Вне всякого сомнения, она вспомнила шутку о пудинге с корицей.
На следующий день после смотра состоялся грандиозный день памяти лорда Уттербака.
Граф Венлок поставил гроб с телом героя в самом большом храме города, с низким фронтоном и украшенном колоннами с каннелюрами. Теперь храм использовали для лекций, публичных чтений и концертов. Королевский штандарт из повозки Карросиро, который я положил на тело Уттербака, щит на белом фоне с золотой нитью и галунами, накрывал гроб. Аббат со звучным голосом произносил поминальную молитву – тот самый, что обращался к толпе, когда короновали Берлауду. Рыцарь-маршал стоял в своем небесно-голубом костюме, и внуки поддерживали его с двух сторон под локти. Ее величество посетила службу в честь победителя, который укрепил ее трон, как и многие другие придворные. На этот случай она надела шелковое платье цвета сливок, что считалось траурным нарядом для королевы.
В храме находились ветераны Весов Экстона, часть из них имели ранения и опирались на костыли, или их поддерживали друзья. Они гордились своими повязками – истинными вестниками победы. Впрочем, большинство не допустили в храм, оставив в молчании стоять перед входом.
Я пришел вместе с Липтоном, который надел офицерскую перевязь, и ему позволили войти в храм, а он провел с собой меня. Я был в доспехах, с мечом на боку, шлем я держал в руке. В знак траура я приколол к вороту побеги розмарина. Меня мало волновало, что граф Венлок бросал в мою сторону злобные взгляды, я пришел для того, чтобы проститься со своим боевым товарищем и другом, почтить его мужество и победу.

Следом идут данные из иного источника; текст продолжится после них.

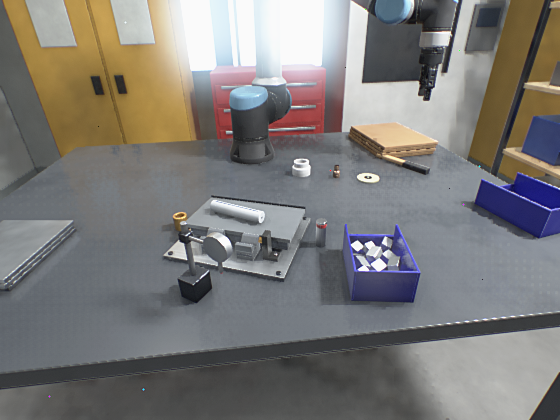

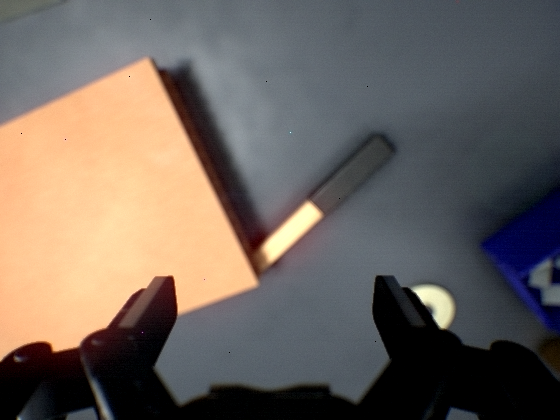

Я стоял в задней части старого темного храма, меня окружали аромат ладана и громкое пение хора, пока аббат, маршал и Венлок восхваляли героя Весов Экстона. Я не узнавал человека, о котором они говорили: решительного и безупречного титана, стремившегося соответствовать военной доблести своих предков, – и подумал, что человек, оставшийся в моей памяти, наделенный сардоническом чувством юмора и философским отношением к жизни, был гораздо интереснее и, возможно, достойнее, чем статуя из слоновой кости, воздвигнутая избыточной риторикой.
Я не рассчитывал, что меня упомянут, так и случилось, но испытал диковинное ощущение, когда меня вычеркнули из истории лорда Уттербака.
Запели трубы, раздалась барабанная дробь, Венлок надел круглую, украшенную лиственным орнаментом шапочку и вышел из храма, а за ним шестеро мужчин, в том числе лорд Баркин, вынесли на плечах гроб. Не думаю, что Венлок заметил меня в толпе скорбящих.
На площади Курзон гроб поставили в фургон, чтобы доставить в городской порт, откуда его перевезут по Дорделле в Бретлинтон-Хэд, а оттуда морем в Этельбайт, где похоронят возле дома предков, в нескольких лигах вверх по реке от города.